My eyes finally moved to the text for the ad. This gentleman was selling Lapacho Bark Tea from the Bariloche region of Argentina. An herbal remedy. A health food product. I had not heard of this particular tea, but the ad itself looked like the typical offering from a huckster looking to overcharge fountain of youth seekers and habitual dieters that one would happen upon in a publication such as The Spotlight or The Weekly World News.
This was 1985. There was no internet. If you found a product you liked in the back of a magazine, you either called a number to order it or filled out your name and address on a form then mailed it with a check to the business address. It feels so archaic to even have to type that explanatory description nearly four decades on, but it is geared for younger readers who might not fathom that there was actually a time without immediate delivery and consumption.
The mailing address on the advertisement for Lapacho Bark Tree was located in Shreveport, Louisiana.
Goosebumps. Chills. I felt like I was going to vomit. I sat up, got out of bed, and grabbed my laptop. I emailed my friend. I texted him about forty times, too. These were the ramblings of an exhausted fool who had somehow stumbled upon, with the most bizarre luck imaginable, a connection to Shreveport. But what did this prove in a tangible, direct manner to the assassination itself?
Nothing.
Yet, it was a start. It was a launching point. I looked at the ad again. In my haste and excitement after seeing “Shreveport” in the ad, I had neglected to notice this man’s name.

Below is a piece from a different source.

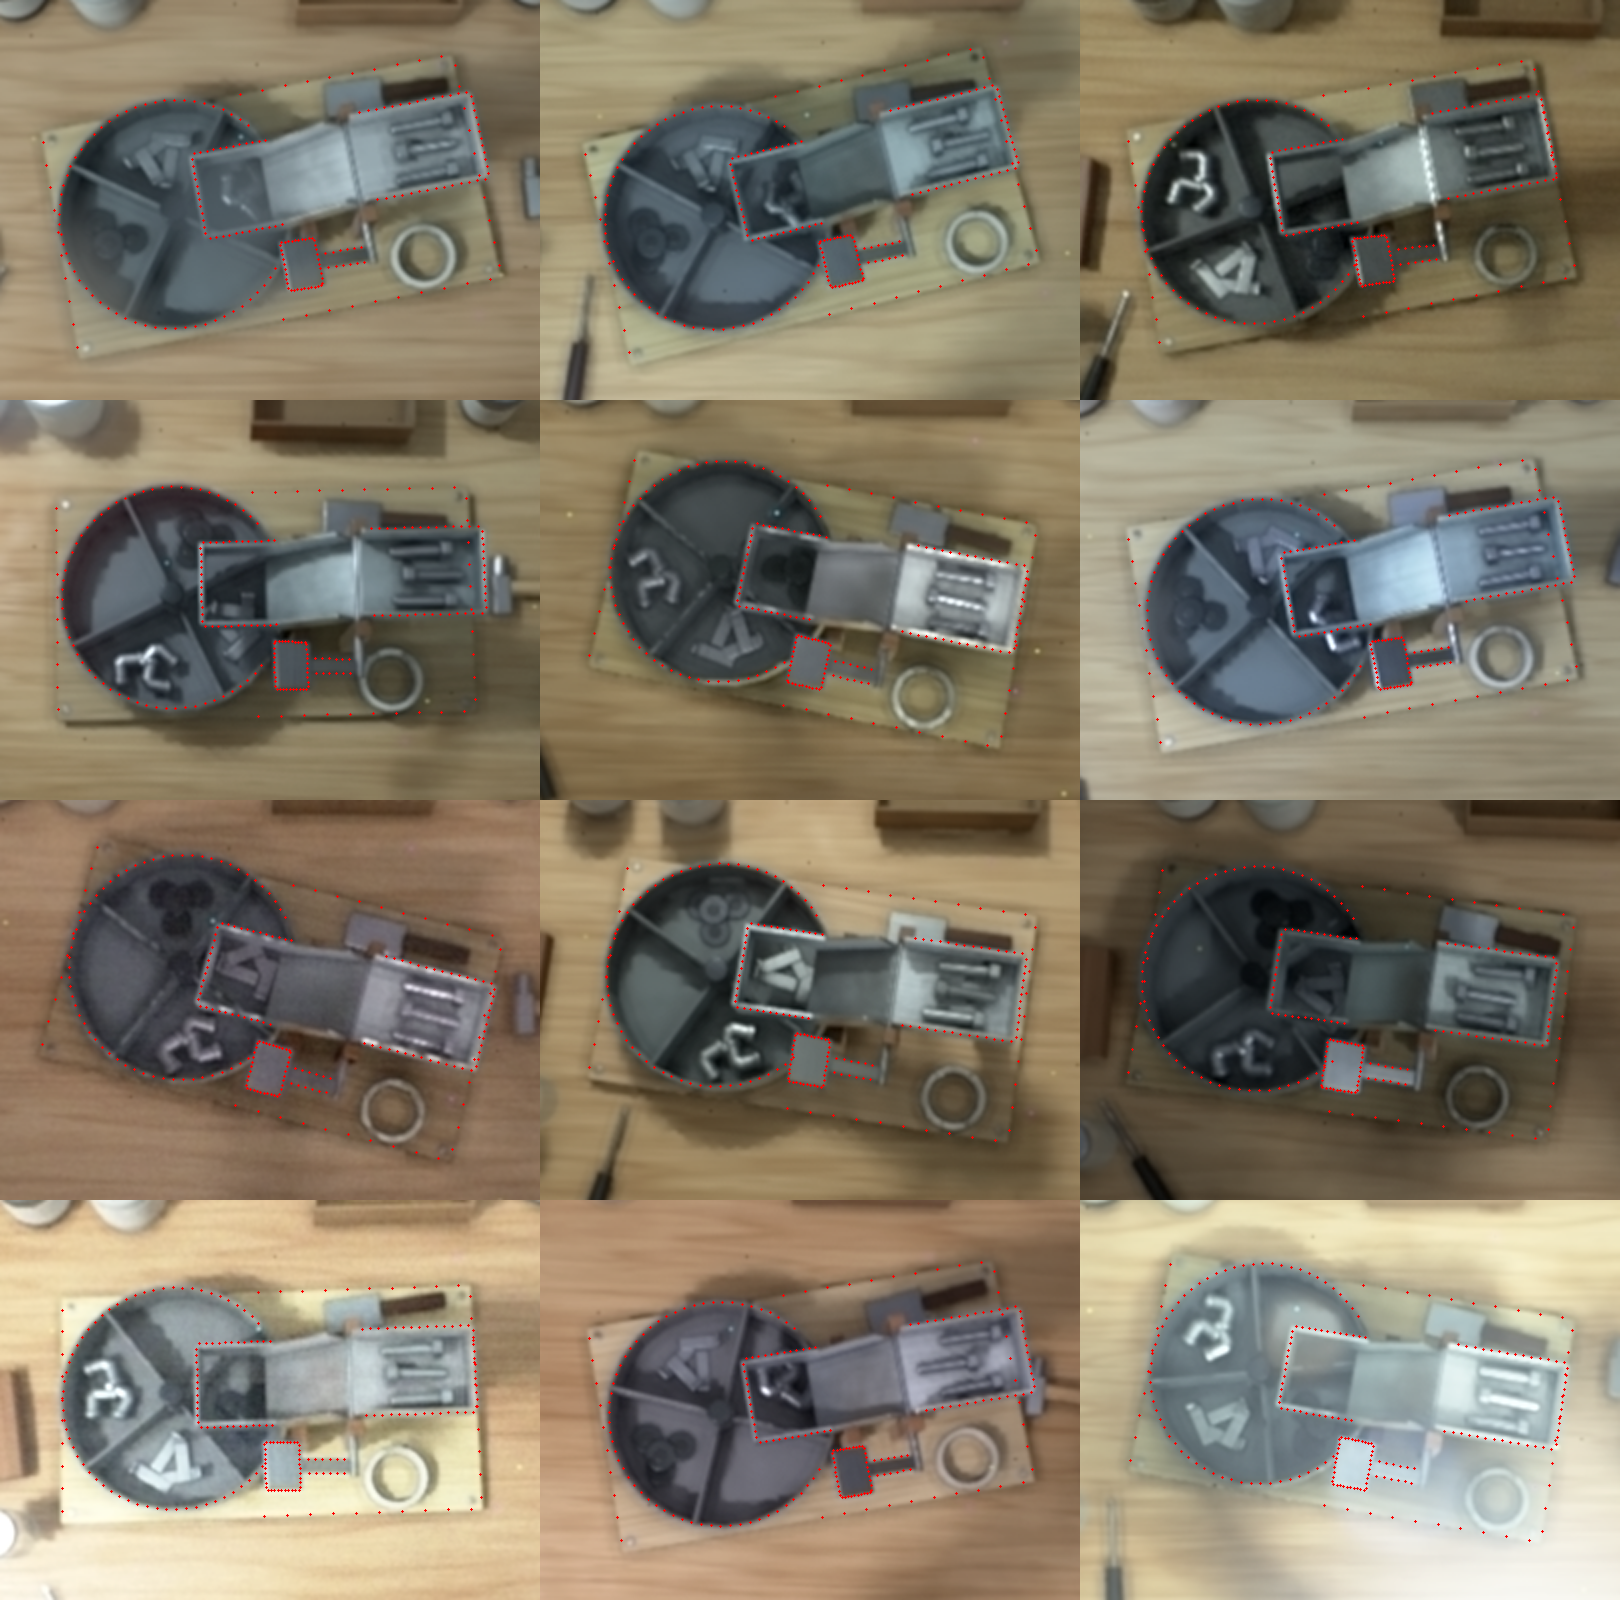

It was Alick de Montmorency.
A rather fascinating name to go along with a rather fascinating face below a beret for someone importing tea from South America to a medium-sized city in Northwest Louisiana through an advertisement in a magazine being sued by a prolific former CIA operative who was one of the Watergate burglars. How was I supposed to make even nominal sense of this?
But it all did make sense after a most circuitous journey of dedicated research and investigation prompted by one lucky slip of my fingers. Happening upon Alick de Montmorency was a bit of a miracle; I had never heard of him before, but he sure did look familiar. And he was mysterious. There was a twinkle of mischief in his eyes discernible through the grainy, black and white advertisement that had been scanned by, undoubtedly, one of the earliest scanners ever produced.
In my eyes, he was now conjoined with E. Howard Hunt. I had no proof of a relationship between the two, and I had no factual evidence about Alick de Montmorency, but I had the providence of this fortuitous discovery.
And at this particular juncture it was more than enough to inspire me to continue.
Then I remembered where I had seen him before: he was the man photographed outside of the Soviet Embassy in Mexico City two months before JFK was assassinated, some 22 years before this Louisiana-based advertisement in The Spotlight. More goosebumps. More chills. But even in the excitement of this victory, I maintained an investigator’s discipline and questioned myself:
How and why am I the only person in history without prior knowledge to have figured this out?